Capítulo 1 El primer amor
Comenzó a llover torrencialmente en la entrada del hospital. De pie allí, Cecilia Sosa aferraba el informe de la prueba de embarazo en su delicada y frágil mano. El resultado era inequívoco: no estaba embarazada.
Las palabras de su madre resonaron:
—¿Tres años de matrimonio y aún no estás embarazada? Eres una inútil. Si no te quedas embarazada pronto, la familia Rotela te echará. ¿Qué será de la familia Sosa entonces?
Vestida de punta en blanco y tambaleándose sobre sus tacones altos, Paula Escobar, la madre de Cecilia, la señalaba con el dedo, con cara de decepción. Cecilia tenía los ojos vacíos. Las palabras que ansiaba pronunciar estaban atascadas en su corazón, condensándose finalmente en una sola frase:
—Lo siento.
—No quiero que te disculpes —replicó Paula—. Lo que quiero es que tengas un hijo con Natanael. ¿Lo entiendes?
Cecilia tenía la garganta seca. No estaba segura de cómo responderle.
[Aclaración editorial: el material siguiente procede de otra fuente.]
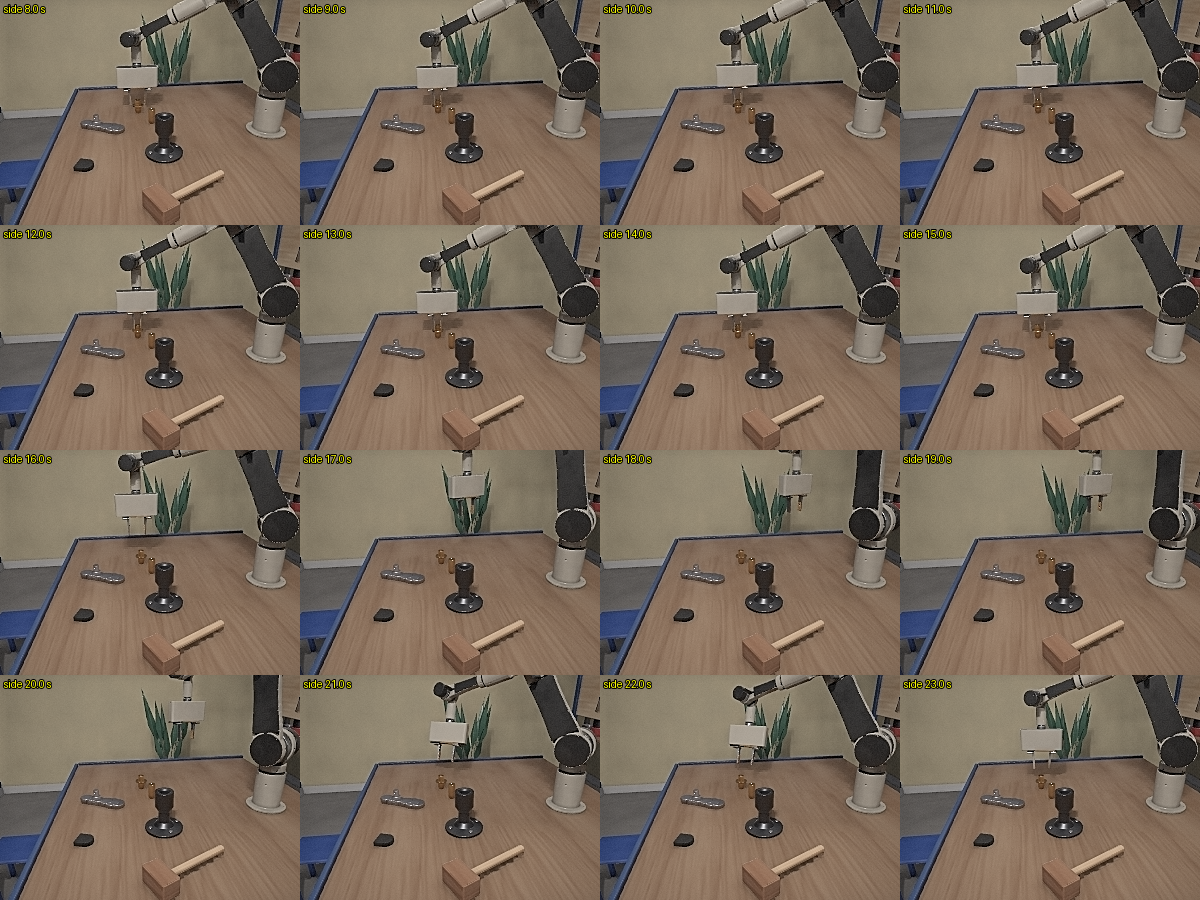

Llevaban tres años casados, pero su marido, Natanael Rotela, nunca le había puesto la mano encima. ¿Cómo era posible que hubiera un niño?
Al ver su muestra de impotencia, Paula sintió que no se parecía en nada a sí misma y sugirió:
—Si realmente no puedes arreglártelas, entonces ayuda a Natanael a encontrar una mujer fuera. Seguro que recordará tu amabilidad.
Cecilia miró incrédula la figura en retirada de su madre, incapaz de comprender lo que acababa de suceder. Su madre biológica, asombrosamente, le había pedido que buscara otra mujer para su propio marido. Un escalofrío le heló el corazón al instante.
Mientras Cecilia se sentaba en el coche camino a casa, las últimas palabras de Paula resonaron en su mente, acompañadas de un repentino e intermitente rugido en sus oídos. Sabía que su enfermedad había empeorado.
En ese momento, recibió un mensaje de texto. Era de Natanael, tan constante como siempre desde hacía tres años. Decía:
—No volveré a casa esta noche. —A lo largo de sus tres años de matrimonio, Natanael no había pasado ni una sola noche en casa, ni la había tocado nunca.
Cecilia aún recordaba la noche de bodas de hacía tres años. Él le había dicho:
—Ya que tú, de la familia Sosa, te atreves a engañarme para casarte conmigo, prepárate para afrontar toda una vida de soledad.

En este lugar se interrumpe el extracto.